Memory improved in amnestic mild cognitive impairment by reducing excess brain activity

Research published by Cell Press in the journal Neuron, describes a potential new therapeutic approach for improving memory and modifying disease progression in patients with amnestic mild cognitive impairment. The study finds that excess brain activity may be doing more harm than good in some conditions that cause mild cognitive decline and memory impairment. Elevated activity in specific parts of the hippocampus, a brain region involved in memory, is often seen in disorders associated with an increased risk for Alzheimer's disease.

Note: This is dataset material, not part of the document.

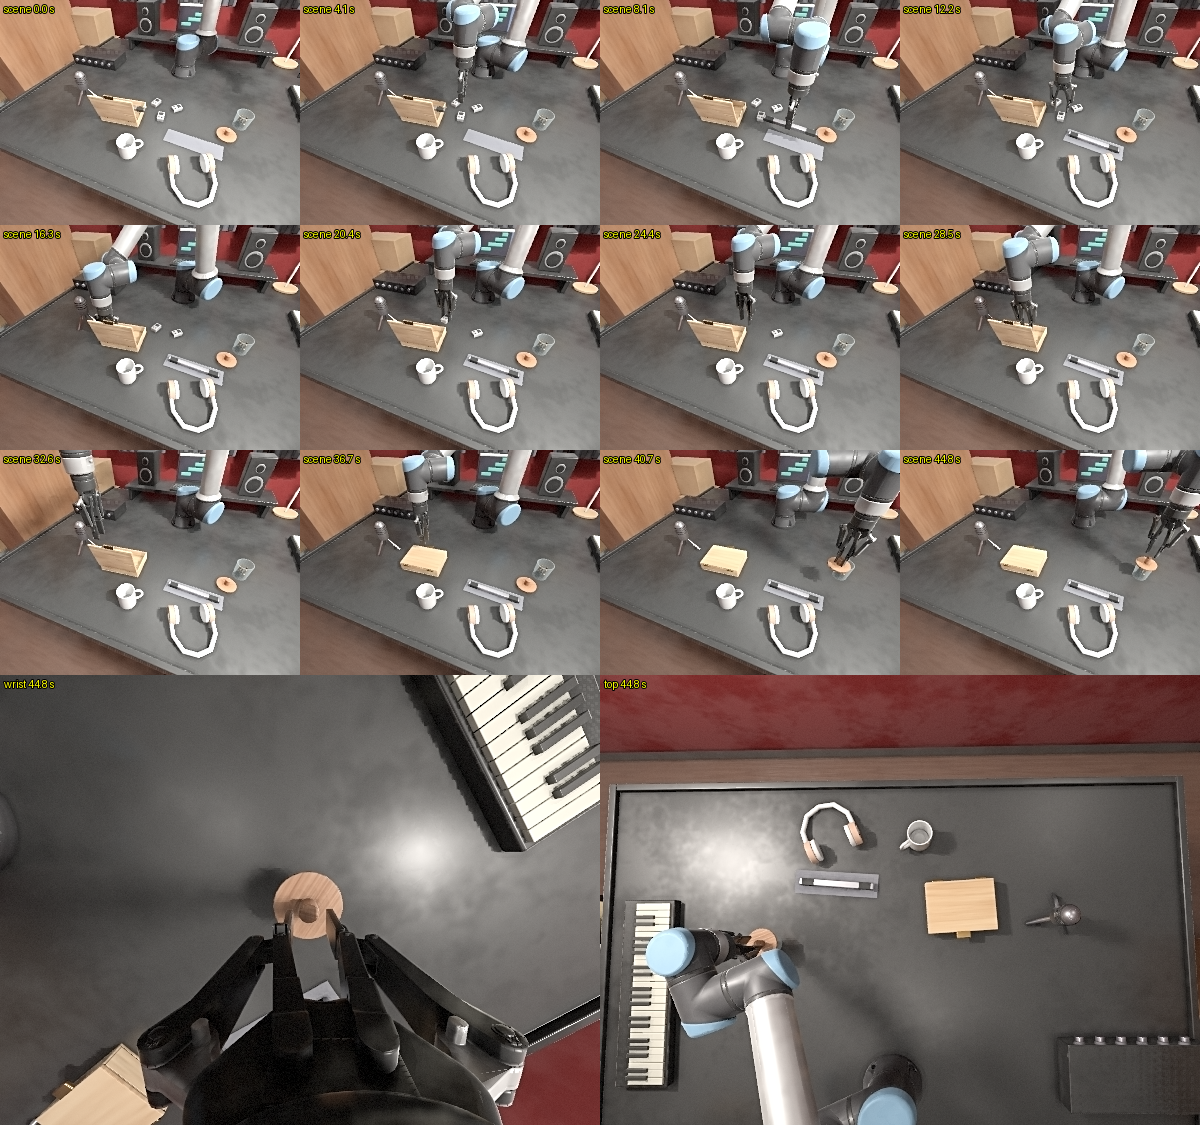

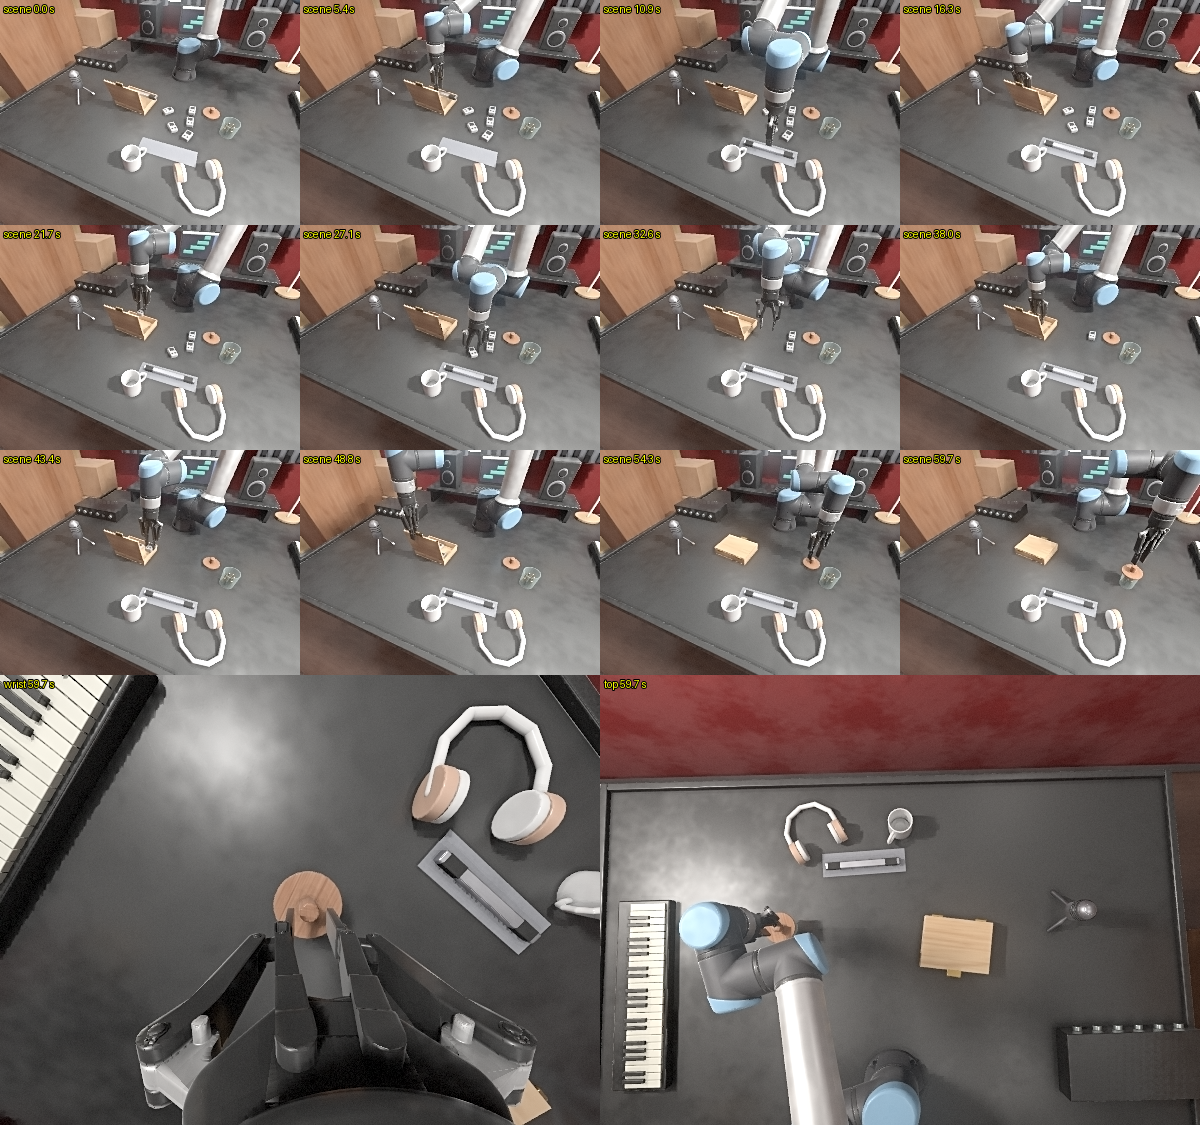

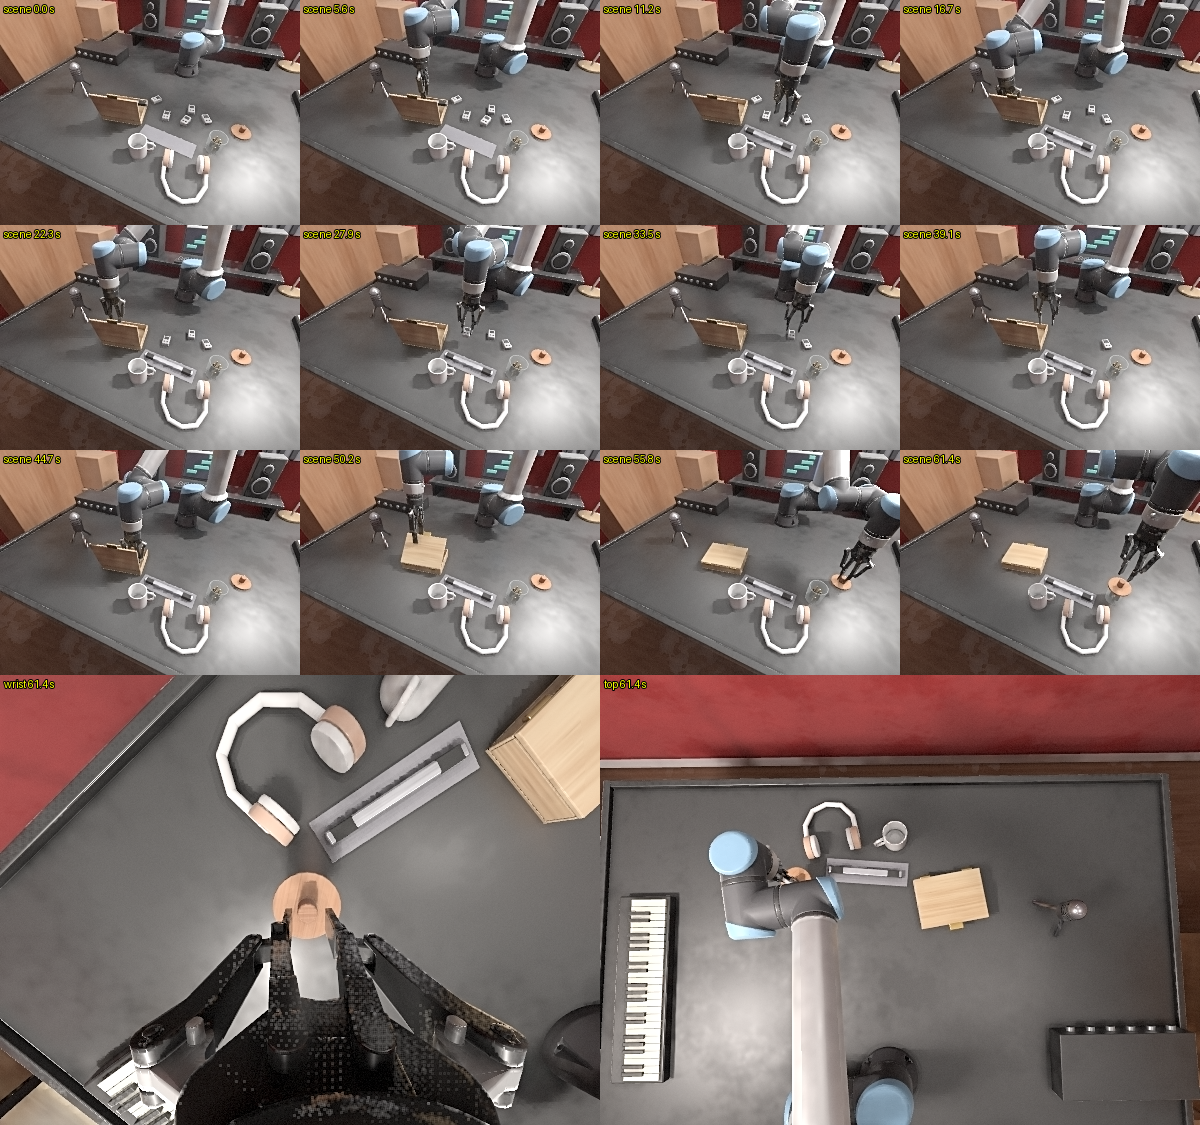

Amnestic mild cognitive impairment (aMCI), where memory is worse than would be expected for a person's age, is one such disorder. "In the case of early aMCI, it has been suggested that the increased hippocampal activation may serve a beneficial function by recruiting additional neural resources to compensate for those that are lost," explains senior study author, Dr. Michela Gallagher, from Johns Hopkins University. "However, animal studies have raised the alternative view that this excess activation may be contributing to memory impairment." Dr. Gallagher and colleagues tested how a reduction of hippocampal activity would impact human patients with aMCI. The researchers used a low dose of a drug used clinically to treat epilepsy, for the purpose of reducing hippocampal activity in subjects with aMCI to levels that were similar to activity levels in healthy, age-matched subjects in a control group. The researchers found that treatment with the drug improved performance on a memory task. These findings point to the therapeutic potential of reducing excess activation in the hippocampus in aMCI. The results also have broader significance as elevated activity in the hippocampus is also observed in other conditions that are thought to precede Alzheimer's disease, and may be one of the underlying mechanisms of neurodegeneration. "Apart from a direct role in memory impairment, there is concern that elevated activity in vulnerable neural networks could be causing additional damage and, possibly, widespread disease-related degeneration that underlies cognitive decline and the conversion to Alzheimer's disease," concludes Dr. Gallagher. "Therefore, reducing the elevated activity in the hippocampus may help to restore memory and protect the brain."